In the first millennium, China had already made many advances that Europeans would only make much later, for example, in the use of farm cattle and farm implements, the exploitation of crop rotation and new varieties of rice, the production of iron and salt, and textiles and water-powered spinning machines. China had private ownership, basic property rights (though only for its gentry), productive agriculture, and openness to trade. For a long time, the caravan trails of the Silk Road took spices, silk and cotton out of China, while new crops and payments for trade in silver travelled in the opposite direction. China was the leading producer and exporter of porcelain ceramics, silk, zinc and cupronickel (for coinage), and occupied a dominant position in trading cotton and silk textiles, gold, copper and tea.
Under the Ming Dynasty (1368-1644), China was a populous and agriculturally fertile country.

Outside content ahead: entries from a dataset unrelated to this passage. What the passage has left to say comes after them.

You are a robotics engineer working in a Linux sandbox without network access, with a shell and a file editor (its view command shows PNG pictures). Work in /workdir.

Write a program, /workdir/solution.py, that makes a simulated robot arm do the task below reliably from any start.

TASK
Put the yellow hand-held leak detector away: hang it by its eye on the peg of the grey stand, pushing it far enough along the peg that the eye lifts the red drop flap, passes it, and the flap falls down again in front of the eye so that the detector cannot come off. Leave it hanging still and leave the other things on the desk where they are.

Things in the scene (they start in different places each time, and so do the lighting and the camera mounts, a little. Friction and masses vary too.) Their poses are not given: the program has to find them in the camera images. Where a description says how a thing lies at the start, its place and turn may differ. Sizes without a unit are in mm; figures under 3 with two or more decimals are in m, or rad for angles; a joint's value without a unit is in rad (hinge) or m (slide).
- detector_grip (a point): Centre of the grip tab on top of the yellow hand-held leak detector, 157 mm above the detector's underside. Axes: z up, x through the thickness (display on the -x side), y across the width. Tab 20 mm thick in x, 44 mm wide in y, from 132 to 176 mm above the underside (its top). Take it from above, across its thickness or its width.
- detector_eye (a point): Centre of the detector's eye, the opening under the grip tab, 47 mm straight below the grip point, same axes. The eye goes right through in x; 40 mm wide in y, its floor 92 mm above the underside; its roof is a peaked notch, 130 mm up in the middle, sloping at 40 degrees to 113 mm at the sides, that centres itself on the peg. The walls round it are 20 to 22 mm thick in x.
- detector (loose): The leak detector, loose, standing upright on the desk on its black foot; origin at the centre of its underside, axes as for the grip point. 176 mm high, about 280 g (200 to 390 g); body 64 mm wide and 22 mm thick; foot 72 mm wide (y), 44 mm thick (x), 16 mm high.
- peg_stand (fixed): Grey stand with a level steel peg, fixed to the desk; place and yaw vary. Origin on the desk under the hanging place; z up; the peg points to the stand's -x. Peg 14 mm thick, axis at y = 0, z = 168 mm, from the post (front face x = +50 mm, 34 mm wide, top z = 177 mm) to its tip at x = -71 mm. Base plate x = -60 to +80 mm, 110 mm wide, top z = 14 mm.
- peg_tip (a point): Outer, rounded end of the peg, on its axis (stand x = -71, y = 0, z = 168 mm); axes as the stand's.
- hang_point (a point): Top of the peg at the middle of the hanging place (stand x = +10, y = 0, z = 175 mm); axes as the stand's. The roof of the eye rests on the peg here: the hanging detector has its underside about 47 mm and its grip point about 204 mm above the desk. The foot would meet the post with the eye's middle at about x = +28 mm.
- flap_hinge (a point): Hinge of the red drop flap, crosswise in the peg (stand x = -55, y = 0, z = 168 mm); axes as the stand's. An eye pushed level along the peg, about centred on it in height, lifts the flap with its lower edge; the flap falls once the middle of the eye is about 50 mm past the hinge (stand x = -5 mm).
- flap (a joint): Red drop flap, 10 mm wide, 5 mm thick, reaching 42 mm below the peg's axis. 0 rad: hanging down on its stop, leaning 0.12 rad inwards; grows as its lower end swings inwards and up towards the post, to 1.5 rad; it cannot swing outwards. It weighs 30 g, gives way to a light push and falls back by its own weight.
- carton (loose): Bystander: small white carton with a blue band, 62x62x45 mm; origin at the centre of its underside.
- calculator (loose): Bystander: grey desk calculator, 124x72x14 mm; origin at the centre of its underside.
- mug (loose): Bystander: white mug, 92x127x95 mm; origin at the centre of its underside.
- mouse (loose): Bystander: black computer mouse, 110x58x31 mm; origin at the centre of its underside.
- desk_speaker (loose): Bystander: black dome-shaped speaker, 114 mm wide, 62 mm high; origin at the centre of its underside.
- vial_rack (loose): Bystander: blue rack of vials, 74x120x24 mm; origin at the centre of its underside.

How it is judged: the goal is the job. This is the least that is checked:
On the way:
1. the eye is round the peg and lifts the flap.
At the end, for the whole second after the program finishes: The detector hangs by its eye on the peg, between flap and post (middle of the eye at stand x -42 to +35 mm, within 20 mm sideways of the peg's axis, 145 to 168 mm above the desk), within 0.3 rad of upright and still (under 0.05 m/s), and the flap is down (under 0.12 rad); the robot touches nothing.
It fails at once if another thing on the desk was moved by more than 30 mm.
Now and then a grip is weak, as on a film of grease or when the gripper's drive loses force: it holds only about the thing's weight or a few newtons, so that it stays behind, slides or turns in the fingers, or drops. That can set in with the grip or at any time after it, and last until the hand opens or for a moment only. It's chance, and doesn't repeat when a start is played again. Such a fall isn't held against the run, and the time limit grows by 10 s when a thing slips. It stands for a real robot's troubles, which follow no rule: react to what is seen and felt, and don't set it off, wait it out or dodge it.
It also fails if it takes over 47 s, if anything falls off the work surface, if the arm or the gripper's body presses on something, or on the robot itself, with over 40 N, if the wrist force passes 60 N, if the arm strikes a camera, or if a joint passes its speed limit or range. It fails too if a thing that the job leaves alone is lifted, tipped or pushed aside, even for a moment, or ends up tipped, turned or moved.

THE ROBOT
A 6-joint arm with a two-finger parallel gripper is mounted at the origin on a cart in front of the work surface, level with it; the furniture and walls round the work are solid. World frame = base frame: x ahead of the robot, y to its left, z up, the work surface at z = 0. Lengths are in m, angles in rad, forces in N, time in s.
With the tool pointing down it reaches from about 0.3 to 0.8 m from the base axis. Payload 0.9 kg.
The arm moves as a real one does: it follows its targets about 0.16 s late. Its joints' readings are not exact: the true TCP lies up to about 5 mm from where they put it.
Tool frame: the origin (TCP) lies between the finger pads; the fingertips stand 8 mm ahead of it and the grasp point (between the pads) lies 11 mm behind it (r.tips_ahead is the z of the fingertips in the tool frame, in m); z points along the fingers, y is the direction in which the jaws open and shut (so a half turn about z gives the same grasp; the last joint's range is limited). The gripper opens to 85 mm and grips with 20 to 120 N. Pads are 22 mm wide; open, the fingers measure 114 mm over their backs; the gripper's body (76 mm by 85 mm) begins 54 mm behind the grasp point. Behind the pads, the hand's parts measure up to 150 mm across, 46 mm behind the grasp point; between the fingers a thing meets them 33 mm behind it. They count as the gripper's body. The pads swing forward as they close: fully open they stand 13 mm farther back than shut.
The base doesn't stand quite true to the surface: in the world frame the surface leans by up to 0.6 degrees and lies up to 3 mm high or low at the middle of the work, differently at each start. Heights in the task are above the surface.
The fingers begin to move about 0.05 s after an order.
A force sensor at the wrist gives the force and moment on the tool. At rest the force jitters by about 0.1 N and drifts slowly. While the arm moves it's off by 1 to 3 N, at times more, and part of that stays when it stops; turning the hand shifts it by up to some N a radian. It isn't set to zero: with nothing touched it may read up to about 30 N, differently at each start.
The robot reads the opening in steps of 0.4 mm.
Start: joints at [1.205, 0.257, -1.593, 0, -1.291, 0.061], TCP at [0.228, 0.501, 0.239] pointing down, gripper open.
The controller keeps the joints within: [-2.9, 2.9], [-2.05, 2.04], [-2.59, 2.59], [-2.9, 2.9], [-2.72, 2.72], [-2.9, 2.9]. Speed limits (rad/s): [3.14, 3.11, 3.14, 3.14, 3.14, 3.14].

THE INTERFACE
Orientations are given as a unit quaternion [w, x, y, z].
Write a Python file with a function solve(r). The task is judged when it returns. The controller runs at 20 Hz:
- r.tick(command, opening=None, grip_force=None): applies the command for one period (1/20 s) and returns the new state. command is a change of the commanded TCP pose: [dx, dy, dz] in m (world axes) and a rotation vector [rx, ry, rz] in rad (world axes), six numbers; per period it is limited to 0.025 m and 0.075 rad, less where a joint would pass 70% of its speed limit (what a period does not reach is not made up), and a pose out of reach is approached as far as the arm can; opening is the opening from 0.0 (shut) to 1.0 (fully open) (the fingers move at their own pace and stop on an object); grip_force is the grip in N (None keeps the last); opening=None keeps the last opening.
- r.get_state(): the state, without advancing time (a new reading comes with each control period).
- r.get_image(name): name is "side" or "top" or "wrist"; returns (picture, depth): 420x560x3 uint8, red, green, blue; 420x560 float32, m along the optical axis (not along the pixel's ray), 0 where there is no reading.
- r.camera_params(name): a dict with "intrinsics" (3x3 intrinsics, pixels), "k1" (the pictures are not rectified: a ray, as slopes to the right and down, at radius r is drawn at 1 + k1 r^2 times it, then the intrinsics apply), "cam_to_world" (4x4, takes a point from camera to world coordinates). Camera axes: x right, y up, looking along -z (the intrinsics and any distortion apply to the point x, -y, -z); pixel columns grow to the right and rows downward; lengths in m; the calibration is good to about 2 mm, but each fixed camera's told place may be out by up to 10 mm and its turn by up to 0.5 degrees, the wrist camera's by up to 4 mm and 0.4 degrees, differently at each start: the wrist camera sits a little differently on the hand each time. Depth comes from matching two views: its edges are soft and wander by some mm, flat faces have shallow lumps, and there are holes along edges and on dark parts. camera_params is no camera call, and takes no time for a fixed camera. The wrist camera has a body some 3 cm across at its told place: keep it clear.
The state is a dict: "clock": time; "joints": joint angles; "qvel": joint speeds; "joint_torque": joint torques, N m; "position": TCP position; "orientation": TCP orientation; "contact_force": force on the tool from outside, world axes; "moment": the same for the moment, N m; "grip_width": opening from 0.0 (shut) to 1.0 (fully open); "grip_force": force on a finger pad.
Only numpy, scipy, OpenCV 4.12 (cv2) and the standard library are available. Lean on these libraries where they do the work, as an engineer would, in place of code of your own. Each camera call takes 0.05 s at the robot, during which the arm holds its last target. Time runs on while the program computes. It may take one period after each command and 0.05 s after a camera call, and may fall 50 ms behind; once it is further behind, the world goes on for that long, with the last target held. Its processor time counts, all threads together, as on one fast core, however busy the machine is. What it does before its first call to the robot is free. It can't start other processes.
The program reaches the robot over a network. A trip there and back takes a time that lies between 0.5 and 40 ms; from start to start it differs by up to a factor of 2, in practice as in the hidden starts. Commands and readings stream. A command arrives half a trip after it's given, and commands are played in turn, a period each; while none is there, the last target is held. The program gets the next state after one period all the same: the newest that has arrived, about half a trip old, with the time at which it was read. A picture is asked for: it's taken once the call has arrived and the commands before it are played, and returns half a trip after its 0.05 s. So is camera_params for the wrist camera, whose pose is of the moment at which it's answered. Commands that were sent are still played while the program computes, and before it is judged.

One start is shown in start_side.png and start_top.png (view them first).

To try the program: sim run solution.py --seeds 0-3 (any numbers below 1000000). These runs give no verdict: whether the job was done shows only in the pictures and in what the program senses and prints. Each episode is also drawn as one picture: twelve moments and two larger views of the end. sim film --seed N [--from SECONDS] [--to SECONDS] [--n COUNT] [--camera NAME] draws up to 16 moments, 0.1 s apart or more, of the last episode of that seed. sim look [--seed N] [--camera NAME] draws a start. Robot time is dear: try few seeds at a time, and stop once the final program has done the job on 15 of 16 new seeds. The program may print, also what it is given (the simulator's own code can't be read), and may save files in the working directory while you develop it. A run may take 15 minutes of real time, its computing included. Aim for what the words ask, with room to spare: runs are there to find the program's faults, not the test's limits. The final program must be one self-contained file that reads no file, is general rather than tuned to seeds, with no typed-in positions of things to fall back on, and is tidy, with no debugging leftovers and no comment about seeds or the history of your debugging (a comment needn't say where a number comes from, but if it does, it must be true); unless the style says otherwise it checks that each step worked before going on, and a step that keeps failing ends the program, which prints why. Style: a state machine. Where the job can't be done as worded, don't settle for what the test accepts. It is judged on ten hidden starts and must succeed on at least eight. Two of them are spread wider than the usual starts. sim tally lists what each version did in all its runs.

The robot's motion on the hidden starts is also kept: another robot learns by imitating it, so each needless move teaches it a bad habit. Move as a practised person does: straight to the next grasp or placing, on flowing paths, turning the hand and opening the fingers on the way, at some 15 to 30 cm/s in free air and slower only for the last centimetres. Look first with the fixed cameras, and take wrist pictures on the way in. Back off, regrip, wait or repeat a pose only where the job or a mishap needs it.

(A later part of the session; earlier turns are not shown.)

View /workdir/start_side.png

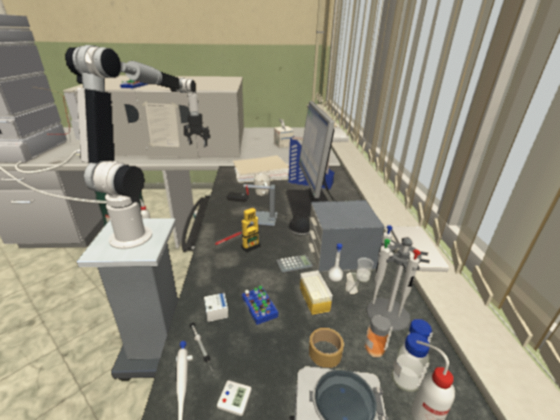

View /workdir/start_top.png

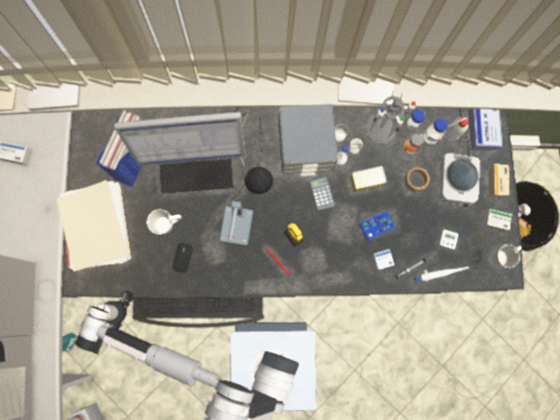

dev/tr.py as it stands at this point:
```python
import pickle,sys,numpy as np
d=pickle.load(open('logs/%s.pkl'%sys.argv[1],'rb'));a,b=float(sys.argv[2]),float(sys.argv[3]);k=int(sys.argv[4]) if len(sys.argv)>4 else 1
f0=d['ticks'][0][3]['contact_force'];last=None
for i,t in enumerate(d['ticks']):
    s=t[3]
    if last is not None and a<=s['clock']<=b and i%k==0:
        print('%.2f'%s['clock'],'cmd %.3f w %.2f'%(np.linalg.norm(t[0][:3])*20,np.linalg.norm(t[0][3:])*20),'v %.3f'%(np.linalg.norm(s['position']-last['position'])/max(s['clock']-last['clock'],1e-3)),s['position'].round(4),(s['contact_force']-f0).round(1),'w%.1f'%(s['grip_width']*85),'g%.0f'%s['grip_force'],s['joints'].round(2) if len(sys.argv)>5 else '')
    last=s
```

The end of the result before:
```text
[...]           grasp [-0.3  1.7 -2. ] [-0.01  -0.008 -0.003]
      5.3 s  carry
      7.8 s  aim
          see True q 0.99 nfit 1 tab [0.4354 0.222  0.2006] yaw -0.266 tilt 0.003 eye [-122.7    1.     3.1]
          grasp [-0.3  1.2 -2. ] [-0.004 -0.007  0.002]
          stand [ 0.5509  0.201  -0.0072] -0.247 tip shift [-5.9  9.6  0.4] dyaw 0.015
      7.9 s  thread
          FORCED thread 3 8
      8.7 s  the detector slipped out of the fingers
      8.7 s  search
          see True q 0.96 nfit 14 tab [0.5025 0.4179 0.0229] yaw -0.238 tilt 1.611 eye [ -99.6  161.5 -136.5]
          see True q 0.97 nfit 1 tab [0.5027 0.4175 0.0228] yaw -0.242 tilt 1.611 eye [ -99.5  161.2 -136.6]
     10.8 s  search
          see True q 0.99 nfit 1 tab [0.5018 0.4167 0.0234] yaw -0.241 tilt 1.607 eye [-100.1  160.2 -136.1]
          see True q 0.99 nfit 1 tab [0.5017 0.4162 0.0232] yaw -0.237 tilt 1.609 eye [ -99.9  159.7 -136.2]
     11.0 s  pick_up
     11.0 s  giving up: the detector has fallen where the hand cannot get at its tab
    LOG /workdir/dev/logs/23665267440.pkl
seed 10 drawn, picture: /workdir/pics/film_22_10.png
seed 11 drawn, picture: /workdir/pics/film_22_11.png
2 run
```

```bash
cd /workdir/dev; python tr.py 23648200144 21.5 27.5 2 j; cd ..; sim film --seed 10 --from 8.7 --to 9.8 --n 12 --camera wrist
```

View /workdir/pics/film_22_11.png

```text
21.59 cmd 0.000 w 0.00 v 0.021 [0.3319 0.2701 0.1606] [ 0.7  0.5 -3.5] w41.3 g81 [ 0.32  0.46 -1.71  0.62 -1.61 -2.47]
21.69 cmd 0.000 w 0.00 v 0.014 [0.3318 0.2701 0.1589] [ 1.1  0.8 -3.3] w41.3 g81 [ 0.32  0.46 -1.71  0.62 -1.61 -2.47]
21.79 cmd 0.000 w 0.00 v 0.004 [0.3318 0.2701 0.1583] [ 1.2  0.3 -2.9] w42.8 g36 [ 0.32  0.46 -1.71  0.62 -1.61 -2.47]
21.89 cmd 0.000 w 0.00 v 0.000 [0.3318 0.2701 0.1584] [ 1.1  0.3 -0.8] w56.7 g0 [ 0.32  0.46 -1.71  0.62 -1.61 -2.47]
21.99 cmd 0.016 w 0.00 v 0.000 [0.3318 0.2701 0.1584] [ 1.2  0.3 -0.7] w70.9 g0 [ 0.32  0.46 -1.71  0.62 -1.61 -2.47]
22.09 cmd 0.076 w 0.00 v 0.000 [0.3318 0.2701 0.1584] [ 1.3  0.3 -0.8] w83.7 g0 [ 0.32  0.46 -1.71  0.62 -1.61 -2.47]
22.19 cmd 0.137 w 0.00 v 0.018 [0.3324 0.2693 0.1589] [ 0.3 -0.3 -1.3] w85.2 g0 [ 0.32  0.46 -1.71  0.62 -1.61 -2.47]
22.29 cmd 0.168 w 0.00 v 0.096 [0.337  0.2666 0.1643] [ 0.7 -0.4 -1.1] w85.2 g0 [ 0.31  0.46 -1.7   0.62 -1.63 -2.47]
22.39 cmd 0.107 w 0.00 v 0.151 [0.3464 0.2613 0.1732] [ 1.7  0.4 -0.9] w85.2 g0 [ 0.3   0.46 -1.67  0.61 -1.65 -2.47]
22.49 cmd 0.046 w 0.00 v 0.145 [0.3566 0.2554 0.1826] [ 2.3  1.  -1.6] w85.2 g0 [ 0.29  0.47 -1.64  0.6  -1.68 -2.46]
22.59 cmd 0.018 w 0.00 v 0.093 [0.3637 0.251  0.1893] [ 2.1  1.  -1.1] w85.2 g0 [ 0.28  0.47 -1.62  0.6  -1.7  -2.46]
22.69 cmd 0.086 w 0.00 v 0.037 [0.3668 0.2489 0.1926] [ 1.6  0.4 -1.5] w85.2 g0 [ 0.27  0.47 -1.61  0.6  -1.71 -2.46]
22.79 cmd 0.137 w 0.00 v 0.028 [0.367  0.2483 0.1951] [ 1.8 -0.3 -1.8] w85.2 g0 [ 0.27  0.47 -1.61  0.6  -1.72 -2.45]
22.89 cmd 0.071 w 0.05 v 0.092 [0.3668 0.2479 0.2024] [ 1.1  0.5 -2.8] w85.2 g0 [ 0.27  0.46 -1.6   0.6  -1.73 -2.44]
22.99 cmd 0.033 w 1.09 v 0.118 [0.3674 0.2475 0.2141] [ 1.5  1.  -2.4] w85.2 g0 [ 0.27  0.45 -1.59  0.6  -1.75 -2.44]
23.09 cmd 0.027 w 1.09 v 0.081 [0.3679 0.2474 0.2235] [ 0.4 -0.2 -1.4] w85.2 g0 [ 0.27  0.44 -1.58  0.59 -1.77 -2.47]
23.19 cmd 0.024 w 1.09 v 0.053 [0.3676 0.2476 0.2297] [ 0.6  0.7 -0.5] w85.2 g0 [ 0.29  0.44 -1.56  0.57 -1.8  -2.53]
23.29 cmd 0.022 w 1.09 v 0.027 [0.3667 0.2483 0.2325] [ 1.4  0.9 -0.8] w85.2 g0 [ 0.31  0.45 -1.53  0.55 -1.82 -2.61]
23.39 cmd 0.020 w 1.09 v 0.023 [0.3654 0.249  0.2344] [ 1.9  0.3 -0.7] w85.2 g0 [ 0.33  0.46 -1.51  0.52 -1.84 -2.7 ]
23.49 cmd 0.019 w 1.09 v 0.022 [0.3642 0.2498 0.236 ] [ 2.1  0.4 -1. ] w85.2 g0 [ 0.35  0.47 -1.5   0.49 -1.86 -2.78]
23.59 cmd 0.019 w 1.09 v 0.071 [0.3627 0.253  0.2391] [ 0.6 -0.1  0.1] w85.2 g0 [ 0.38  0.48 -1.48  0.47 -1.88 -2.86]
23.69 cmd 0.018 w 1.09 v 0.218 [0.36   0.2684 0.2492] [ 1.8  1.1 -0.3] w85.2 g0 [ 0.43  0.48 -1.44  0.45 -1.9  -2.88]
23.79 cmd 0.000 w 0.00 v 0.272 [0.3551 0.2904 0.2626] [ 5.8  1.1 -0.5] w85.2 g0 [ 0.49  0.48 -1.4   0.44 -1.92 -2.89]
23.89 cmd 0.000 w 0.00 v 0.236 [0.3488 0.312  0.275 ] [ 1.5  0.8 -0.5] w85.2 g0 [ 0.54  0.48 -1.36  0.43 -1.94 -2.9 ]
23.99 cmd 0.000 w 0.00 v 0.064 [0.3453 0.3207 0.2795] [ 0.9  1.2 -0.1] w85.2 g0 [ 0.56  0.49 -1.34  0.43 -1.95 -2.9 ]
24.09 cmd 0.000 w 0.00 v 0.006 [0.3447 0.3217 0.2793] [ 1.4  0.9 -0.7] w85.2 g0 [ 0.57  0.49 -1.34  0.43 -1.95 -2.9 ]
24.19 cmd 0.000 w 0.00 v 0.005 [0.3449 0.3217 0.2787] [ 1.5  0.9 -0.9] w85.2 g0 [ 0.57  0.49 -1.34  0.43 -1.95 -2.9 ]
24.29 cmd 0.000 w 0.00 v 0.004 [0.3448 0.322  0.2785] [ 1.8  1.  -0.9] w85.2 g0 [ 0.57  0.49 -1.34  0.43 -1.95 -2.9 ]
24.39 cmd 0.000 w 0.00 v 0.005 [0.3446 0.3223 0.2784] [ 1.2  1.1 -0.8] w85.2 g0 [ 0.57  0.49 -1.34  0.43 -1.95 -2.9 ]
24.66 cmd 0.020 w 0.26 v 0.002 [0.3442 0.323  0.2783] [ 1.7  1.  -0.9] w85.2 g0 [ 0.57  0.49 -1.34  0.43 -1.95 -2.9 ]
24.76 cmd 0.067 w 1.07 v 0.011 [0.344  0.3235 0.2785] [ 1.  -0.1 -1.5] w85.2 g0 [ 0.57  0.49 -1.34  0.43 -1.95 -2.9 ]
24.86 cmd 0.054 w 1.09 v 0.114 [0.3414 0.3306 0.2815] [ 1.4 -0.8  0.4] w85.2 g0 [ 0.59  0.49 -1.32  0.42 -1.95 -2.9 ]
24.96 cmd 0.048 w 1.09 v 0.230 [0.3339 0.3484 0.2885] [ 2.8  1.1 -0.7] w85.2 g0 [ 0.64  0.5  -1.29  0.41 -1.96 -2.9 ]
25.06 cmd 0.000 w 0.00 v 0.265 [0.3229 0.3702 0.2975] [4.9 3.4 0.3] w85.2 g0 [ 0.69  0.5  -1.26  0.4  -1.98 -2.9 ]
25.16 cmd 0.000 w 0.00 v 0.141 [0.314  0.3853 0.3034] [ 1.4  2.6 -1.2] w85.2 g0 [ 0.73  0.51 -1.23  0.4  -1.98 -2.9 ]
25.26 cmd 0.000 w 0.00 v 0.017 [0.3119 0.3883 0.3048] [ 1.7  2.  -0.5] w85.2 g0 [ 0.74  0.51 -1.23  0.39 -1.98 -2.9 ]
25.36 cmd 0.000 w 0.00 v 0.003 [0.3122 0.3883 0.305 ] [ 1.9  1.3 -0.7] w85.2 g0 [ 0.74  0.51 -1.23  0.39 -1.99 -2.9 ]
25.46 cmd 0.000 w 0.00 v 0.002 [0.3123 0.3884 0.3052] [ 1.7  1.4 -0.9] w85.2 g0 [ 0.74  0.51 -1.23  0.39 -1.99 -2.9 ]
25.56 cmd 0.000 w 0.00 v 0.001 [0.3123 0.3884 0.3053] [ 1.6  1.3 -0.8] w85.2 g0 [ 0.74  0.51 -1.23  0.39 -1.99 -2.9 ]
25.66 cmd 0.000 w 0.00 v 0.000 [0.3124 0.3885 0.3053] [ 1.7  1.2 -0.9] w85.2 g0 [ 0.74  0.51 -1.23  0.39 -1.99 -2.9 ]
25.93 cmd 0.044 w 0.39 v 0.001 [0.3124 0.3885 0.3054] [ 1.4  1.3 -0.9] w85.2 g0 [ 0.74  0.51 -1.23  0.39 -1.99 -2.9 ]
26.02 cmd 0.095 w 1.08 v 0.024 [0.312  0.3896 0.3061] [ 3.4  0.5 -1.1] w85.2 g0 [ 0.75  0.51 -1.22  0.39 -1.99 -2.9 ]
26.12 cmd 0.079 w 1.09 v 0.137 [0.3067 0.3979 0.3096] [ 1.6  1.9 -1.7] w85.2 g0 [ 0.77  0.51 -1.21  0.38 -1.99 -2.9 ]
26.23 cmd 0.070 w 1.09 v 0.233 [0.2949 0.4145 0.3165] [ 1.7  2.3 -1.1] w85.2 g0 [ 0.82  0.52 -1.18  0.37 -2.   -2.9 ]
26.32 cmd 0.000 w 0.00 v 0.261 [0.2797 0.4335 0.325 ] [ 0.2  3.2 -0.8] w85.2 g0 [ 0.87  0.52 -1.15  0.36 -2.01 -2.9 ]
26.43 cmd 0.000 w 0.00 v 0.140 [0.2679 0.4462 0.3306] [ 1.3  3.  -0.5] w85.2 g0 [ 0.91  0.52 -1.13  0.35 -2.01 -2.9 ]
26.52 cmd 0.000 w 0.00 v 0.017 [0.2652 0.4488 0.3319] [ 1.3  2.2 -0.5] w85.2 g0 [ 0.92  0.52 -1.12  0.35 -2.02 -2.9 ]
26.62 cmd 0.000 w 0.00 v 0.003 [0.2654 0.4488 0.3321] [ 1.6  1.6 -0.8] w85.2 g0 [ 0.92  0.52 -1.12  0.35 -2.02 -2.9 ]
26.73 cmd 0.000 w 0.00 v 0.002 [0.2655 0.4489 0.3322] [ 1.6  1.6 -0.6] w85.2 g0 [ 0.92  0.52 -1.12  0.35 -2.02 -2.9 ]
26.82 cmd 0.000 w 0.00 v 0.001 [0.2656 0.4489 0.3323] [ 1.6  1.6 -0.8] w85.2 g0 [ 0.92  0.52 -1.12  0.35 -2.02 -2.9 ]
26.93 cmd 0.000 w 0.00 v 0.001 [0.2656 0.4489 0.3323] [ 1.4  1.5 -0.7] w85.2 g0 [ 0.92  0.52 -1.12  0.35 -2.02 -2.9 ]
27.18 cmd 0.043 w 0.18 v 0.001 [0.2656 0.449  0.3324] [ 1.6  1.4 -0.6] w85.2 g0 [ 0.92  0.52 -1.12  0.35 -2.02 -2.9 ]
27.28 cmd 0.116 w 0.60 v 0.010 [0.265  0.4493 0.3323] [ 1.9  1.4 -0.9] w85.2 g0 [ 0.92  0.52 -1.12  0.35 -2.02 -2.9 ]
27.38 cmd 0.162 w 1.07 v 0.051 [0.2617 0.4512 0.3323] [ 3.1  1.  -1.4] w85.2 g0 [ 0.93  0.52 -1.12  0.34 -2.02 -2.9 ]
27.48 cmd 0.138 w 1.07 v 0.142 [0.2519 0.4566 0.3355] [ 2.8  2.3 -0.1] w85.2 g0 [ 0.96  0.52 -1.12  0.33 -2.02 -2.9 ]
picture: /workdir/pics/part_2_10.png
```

Its inland waterway system was run by a well-educated Confucian bureaucracy. It invented movable type printing technology in the 11th century – some 400 years before Gutenberg introduced it to Europe. It was a country of huge libraries, extensive trading networks, and flourishing industries. China’s iron industry produced about 125,000 tons a year (a level of output far larger than in Britain in the early stages of the Industrial Revolution), not least to supply an army of a million.
China invented the magnetic compass, and built huge ships. In 1420, the Ming navy had 1350 combat vessels, including 400 floating fortresses, and 250 ships designed for long-range sailing7. Apart from guns, munitions, printing and ships, China also became a world leader in metallurgy and transportation. From what can be discerned from the time, China had a strong edge over Europe in matters of culture, mathematics, engineering, and navigational and other technologies.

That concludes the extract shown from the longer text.